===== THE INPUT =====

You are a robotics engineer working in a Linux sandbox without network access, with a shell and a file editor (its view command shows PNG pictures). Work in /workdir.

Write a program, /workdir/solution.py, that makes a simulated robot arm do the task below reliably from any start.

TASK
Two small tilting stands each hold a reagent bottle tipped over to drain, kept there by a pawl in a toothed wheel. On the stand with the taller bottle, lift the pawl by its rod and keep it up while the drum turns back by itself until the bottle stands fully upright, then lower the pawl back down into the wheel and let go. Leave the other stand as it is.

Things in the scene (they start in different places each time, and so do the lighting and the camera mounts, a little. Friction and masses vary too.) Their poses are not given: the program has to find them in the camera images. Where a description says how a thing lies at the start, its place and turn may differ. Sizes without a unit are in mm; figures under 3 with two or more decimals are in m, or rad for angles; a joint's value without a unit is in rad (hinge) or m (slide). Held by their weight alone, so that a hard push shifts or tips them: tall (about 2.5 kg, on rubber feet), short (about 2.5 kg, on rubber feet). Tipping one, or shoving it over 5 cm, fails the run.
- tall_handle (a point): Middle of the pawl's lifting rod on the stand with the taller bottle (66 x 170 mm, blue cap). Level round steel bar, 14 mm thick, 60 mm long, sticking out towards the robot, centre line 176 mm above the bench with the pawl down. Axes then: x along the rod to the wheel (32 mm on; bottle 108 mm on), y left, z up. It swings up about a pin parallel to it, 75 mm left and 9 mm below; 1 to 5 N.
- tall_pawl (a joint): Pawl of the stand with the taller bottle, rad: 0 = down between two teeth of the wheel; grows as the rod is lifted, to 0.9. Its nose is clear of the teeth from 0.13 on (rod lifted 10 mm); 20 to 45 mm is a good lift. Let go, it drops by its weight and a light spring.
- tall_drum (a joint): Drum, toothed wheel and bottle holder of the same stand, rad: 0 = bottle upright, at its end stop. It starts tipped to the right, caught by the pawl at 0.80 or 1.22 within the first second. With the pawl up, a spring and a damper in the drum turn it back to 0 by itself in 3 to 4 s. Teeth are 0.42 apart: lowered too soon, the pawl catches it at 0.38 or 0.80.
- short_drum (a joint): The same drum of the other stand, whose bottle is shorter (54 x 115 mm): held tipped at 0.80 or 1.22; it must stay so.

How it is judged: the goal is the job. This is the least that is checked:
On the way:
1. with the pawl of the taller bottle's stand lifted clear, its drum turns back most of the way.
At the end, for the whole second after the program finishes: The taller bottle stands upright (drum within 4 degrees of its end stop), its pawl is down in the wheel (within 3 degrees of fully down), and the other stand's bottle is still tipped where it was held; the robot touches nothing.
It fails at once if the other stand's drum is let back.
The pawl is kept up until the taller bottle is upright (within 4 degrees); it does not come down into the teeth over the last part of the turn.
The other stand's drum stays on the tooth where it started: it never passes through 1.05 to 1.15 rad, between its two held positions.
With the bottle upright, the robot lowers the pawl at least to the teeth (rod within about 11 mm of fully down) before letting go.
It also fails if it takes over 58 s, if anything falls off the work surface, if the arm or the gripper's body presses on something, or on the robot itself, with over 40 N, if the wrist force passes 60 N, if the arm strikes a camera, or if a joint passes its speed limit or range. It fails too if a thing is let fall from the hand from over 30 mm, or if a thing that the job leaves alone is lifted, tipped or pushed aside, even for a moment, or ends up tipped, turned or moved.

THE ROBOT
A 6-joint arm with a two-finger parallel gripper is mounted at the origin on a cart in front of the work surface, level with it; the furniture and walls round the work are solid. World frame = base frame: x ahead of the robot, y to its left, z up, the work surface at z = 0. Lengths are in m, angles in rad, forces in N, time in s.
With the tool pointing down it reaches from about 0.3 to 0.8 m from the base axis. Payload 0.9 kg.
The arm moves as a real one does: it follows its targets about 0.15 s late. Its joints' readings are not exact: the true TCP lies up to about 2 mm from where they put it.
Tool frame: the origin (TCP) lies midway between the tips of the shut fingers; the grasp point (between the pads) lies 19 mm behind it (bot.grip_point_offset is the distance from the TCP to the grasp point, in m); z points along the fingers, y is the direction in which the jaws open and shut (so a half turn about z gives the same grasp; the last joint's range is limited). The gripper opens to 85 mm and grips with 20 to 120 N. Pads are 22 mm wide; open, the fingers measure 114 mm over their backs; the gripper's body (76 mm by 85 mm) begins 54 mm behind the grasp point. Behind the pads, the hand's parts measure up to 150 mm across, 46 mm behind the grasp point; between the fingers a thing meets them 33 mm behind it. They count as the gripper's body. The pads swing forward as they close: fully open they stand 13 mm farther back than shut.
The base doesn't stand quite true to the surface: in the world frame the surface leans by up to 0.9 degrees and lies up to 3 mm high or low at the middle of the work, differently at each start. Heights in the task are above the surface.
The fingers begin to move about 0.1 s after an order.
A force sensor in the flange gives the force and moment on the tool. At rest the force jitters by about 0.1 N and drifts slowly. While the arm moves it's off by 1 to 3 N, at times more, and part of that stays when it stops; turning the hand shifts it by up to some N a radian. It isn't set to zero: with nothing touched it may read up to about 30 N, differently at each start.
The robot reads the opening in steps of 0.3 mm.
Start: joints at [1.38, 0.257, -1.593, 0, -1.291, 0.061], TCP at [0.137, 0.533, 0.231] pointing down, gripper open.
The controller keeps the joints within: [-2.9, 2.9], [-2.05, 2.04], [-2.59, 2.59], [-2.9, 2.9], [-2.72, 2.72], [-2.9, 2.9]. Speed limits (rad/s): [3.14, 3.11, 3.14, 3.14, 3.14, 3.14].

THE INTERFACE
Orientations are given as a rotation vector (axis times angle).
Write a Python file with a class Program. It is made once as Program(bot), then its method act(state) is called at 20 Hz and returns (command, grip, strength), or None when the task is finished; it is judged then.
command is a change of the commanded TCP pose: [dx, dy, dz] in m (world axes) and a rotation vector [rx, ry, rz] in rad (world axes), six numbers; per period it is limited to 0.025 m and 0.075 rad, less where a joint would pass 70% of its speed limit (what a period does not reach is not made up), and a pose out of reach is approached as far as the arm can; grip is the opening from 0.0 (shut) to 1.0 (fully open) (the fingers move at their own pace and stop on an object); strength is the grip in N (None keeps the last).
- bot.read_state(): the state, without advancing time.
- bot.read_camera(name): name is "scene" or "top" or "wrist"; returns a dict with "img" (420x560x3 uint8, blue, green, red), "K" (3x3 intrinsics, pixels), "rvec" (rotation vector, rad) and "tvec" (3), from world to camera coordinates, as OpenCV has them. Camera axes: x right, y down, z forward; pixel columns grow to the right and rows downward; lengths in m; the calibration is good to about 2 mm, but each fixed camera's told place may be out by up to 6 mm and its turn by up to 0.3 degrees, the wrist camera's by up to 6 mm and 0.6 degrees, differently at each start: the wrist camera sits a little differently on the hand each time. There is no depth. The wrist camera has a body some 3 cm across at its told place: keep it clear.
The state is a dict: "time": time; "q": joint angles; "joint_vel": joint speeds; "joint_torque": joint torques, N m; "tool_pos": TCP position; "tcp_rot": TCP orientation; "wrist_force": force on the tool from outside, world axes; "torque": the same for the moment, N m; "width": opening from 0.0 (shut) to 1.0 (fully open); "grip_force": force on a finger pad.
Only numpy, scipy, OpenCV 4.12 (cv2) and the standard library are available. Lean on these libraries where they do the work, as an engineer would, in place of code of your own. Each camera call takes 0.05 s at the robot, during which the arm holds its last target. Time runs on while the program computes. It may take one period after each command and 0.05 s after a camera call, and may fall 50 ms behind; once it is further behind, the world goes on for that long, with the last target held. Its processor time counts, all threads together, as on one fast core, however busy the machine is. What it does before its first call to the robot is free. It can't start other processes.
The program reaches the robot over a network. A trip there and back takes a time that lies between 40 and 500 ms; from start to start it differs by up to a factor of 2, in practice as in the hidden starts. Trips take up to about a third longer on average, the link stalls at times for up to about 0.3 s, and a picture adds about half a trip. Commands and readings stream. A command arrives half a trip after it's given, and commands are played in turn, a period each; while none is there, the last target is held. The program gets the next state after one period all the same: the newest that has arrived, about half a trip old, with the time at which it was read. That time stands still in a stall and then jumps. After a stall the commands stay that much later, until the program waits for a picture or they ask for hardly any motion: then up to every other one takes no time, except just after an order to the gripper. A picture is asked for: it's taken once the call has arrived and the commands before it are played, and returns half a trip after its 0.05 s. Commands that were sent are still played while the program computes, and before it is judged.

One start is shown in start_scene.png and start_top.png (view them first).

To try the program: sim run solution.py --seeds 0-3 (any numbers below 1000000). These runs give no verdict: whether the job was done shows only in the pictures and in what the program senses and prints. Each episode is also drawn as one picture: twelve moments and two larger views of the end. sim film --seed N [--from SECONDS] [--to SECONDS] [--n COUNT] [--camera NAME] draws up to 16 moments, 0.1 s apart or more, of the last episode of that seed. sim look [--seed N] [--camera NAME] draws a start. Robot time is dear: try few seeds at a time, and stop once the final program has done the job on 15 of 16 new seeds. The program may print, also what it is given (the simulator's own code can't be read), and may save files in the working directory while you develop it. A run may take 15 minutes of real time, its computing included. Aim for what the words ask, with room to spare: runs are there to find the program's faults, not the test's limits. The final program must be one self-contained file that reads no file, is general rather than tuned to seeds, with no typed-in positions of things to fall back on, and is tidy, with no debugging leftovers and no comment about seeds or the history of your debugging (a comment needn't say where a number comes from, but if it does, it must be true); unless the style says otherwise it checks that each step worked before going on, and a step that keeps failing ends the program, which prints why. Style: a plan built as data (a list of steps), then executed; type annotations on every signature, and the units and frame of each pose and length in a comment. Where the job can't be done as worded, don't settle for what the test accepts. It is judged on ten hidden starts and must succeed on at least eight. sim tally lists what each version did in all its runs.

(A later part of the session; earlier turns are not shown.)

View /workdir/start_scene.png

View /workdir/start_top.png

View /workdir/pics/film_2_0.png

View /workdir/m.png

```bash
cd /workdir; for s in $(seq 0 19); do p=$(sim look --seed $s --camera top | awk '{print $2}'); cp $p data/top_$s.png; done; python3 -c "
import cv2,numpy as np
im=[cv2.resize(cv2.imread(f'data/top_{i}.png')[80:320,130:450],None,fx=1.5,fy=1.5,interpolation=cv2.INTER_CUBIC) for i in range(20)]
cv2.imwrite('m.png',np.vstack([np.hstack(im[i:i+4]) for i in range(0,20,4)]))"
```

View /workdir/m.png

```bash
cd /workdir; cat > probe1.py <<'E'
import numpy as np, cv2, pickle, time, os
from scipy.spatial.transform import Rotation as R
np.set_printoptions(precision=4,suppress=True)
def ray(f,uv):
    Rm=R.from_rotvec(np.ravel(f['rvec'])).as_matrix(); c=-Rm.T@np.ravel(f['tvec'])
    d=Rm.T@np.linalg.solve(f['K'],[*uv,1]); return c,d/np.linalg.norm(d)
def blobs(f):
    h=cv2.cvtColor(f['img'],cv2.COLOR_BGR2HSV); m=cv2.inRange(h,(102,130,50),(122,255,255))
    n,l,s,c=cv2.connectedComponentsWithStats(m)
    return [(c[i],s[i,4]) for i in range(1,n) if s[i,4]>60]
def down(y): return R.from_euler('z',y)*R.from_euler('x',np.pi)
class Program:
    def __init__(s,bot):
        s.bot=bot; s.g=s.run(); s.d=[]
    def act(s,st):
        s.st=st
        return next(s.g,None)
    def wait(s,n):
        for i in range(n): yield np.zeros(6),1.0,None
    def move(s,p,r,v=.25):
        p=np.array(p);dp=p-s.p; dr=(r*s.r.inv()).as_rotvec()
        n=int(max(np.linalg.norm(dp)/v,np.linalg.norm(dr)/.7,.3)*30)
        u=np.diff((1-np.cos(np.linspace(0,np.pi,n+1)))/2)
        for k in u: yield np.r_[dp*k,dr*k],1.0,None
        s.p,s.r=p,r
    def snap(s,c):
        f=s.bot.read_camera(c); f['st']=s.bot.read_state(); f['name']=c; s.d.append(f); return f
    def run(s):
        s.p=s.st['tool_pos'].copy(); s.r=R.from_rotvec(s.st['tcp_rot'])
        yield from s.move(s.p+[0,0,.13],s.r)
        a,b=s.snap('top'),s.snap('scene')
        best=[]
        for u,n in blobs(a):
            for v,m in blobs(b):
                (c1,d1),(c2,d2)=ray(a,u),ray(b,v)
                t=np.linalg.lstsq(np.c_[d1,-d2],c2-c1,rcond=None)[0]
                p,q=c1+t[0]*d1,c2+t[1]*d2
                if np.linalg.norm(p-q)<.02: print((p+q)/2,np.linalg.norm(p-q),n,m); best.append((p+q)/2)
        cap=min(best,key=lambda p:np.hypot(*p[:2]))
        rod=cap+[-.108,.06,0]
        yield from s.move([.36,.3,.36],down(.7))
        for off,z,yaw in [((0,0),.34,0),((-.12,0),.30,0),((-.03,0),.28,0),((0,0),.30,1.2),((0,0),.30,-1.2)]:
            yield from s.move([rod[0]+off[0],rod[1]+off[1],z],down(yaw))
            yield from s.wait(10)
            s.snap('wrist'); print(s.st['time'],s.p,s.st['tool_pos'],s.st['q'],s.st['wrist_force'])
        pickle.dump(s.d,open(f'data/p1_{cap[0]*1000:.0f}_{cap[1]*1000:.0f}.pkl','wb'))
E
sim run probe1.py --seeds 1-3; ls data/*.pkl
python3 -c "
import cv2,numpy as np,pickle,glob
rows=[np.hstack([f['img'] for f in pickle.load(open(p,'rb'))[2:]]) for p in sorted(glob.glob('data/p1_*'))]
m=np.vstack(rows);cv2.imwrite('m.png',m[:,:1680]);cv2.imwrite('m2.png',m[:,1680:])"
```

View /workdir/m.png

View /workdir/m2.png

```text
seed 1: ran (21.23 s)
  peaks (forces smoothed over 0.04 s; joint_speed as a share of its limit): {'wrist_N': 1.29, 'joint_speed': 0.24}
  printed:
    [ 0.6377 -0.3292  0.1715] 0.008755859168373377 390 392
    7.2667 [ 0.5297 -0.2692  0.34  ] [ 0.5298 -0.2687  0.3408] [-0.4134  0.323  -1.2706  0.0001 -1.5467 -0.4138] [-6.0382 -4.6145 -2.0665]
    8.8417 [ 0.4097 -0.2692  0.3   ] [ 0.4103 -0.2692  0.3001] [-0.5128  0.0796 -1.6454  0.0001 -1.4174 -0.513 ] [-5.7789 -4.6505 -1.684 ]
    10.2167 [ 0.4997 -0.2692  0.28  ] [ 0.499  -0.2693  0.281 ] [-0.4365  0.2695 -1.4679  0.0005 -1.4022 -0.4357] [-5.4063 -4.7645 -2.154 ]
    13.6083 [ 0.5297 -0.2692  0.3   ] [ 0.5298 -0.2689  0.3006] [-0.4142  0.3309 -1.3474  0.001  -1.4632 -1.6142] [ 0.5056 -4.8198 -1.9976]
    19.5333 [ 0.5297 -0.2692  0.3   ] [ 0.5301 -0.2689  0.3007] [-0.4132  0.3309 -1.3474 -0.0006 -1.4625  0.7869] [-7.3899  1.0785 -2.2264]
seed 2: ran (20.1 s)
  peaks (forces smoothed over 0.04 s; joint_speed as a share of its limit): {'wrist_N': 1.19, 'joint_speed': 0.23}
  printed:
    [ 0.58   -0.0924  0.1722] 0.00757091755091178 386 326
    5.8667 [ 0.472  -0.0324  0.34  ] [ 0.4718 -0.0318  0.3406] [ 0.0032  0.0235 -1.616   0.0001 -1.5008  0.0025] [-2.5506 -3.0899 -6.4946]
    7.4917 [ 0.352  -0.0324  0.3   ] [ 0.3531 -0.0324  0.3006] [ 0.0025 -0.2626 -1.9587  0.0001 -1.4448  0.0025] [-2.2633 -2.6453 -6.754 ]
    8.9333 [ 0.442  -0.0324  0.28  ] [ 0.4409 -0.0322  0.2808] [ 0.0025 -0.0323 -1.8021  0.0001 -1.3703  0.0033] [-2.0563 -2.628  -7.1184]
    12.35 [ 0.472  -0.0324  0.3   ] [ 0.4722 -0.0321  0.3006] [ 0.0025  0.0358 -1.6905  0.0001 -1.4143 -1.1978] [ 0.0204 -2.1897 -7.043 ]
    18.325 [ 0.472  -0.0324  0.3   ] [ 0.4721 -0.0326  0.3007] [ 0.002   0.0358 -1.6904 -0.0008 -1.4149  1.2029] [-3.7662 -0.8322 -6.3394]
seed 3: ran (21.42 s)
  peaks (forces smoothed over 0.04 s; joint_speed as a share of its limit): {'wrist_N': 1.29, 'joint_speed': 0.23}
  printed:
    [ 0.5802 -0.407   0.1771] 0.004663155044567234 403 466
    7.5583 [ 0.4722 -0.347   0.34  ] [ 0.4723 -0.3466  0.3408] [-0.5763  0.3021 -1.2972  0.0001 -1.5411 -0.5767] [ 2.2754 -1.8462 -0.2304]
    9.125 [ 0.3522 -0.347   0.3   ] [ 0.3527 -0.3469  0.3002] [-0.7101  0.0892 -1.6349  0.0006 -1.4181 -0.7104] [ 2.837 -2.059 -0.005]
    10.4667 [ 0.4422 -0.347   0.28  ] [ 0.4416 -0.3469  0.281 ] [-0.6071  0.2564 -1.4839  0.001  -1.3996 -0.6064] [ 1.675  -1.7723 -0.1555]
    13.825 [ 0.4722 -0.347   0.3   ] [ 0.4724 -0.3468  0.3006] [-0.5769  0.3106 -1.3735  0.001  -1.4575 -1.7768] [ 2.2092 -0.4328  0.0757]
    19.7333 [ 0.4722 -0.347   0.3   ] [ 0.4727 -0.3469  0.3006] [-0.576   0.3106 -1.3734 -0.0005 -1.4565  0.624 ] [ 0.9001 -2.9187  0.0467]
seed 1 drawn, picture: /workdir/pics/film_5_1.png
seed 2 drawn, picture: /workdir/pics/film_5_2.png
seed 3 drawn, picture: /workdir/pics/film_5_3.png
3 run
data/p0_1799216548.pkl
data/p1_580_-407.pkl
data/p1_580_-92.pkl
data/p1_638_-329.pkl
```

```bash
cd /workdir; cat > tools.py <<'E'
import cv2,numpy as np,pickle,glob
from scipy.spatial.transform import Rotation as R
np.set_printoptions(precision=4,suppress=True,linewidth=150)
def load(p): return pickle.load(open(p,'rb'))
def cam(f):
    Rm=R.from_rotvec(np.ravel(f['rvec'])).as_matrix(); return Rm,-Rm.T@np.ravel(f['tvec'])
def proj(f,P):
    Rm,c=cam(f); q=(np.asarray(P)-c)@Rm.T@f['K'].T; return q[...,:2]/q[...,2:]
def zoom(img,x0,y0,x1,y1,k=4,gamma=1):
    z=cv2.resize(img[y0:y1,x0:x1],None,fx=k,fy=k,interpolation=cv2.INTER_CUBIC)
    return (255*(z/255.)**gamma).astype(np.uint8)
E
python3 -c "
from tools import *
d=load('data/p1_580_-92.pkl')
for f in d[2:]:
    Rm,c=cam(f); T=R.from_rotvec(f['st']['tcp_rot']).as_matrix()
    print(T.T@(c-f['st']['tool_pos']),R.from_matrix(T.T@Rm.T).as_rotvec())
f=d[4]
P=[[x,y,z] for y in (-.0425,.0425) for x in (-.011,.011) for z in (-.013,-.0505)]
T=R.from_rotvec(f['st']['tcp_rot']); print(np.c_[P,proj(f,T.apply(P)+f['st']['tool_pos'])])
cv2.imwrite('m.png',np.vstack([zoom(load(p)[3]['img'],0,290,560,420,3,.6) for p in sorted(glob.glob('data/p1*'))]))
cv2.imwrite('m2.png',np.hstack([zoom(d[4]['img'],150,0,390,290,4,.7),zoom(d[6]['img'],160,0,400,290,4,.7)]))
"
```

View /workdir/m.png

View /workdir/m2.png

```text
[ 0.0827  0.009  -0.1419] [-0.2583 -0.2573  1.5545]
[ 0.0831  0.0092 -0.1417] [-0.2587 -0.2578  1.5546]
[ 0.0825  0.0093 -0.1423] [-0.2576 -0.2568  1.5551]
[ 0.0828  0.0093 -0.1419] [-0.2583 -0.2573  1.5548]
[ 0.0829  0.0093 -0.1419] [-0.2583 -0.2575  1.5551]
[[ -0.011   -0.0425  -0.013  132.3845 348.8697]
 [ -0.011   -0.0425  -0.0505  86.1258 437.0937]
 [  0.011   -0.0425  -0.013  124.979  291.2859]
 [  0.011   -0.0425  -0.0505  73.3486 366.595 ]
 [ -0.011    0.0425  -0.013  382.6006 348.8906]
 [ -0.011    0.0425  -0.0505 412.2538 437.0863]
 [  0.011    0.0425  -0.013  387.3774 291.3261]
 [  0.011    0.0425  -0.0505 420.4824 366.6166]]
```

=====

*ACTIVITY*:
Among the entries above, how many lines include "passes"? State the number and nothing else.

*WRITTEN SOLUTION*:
2